Both moved quickly to quell the insinuations, and if the well was in any way poisoned, it has not been to the detriment of the Reds, who have continued to accrue wins by the week.

So far ahead are they in the title race at the turn of the year that it is now considered only a matter of time before the championship they came within one point of winning last season is handed over to them. It will no doubt have greater significance than their somewhat symbolic wins in the Uefa Super Cup and the Fifa Club World Cup, but it is the winning culture that those lesser trophies have helped foster that is the greater legacy.

The sheer weight of the silverware does not hurt though, especially when, like Salah and Mane, there is a prestigious award in the offing.

That brings to the fore the key debate that conditions this award: quantity or quality, and in this case of the latter, what is the relevant context?

Mahrez’s claim to the prize, a historic and frankly unexpected triumph at the 2019 Africa Cup of Nations, naturally has quite a bit of heft. It is, after all, Caf’s flagship competition. That ought to count for something.

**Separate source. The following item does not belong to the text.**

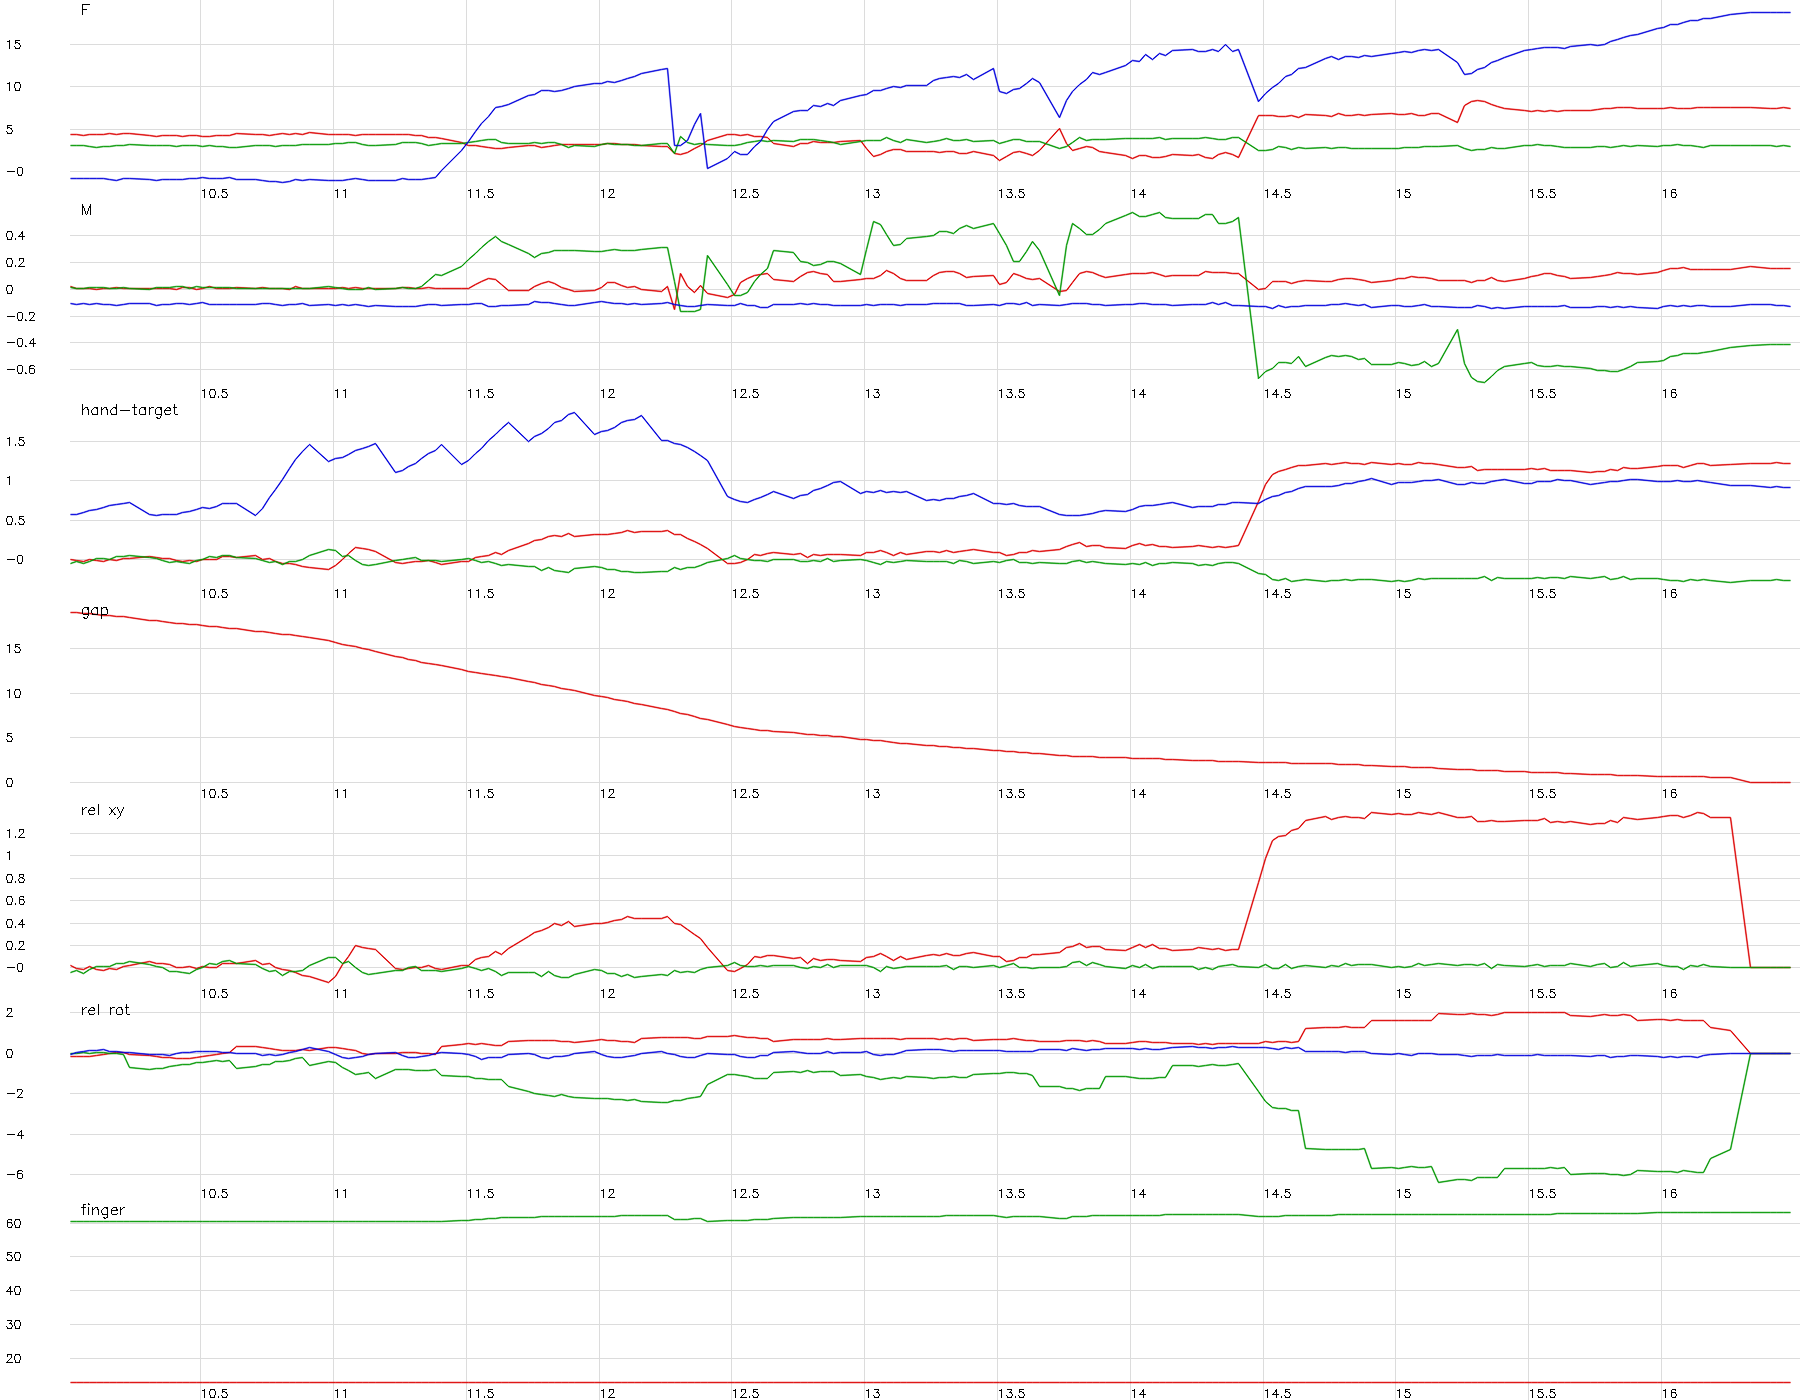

Some might even say that, given the continent’s long history of deferring to European club football (a perception that, for political reasons, is expedient for the Ahmad Ahmad presidency to not only shun, but actively shed), it should count for everything.

There is a point there, even though, as with most things, politics only serves to besmirch the magic of a first Afcon win in 39 years. On its own merits, it was momentous enough. Algeria were clearly the best team in the competition from start to end, and Mahrez assumed a central role, scoring three times – including that famous semi-final winner with the very last kick against Nigeria – and sacrificing his individual flair to a degree in service of the collective.

The question then is whether Caf should implicitly place a greater on the Afcon and achievements (and performances) within it.

It is a parameter that would heavily favour Mahrez, but would immediately eliminate Salah from the conversation: Egypt were disappointing as the host nation, suffering a flat elimination in the Round of 16 at the hands of South Africa.

Riyad Mahrez - Algeria

Mane though would still score pretty highly by that measure, seeing as it was his Senegal that eventually lost the final to Mahrez and Algeria.

He also scored thrice in the competition, and may well have had more but for his wastefulness from the penalty spot – he missed twice, raising some interesting questions about just how much, by contrast, the Teranga Lions seemed entirely subjugated to his ego.

Ultimately, it seems a much too narrow parameter to fit through, even leaving aside the fact that no four-week competition, however influential, should be able to upstage an entire year’s work. At club level, Mahrez has been a part of Manchester City’s relentless winning machine, but only latterly has his role been significantly expanded.

There is, of course, the broader question of why any of this even matters. There is a touch of the anachronistic to these individual awards, and even those not cynical enough to shrug and label it exactly what it appears to be – glitzy massage therapy for the egos of super-wealthy athletes – can at least admit this seems pretty hollow.

The search for deeper meaning can only be resolved by latching on to a comforting pattern: the end of the 2010s has seen the return of the larger-than-life African superstar forward that dominated African football in noughties.

For Didier Drogba, Samuel Eto’o and Emmanuel Adebayor, read Salah, Mane and Mahrez: all influential attackers playing at the absolute highest level of football in Europe, while being the veritable emblems of their country’s hopes.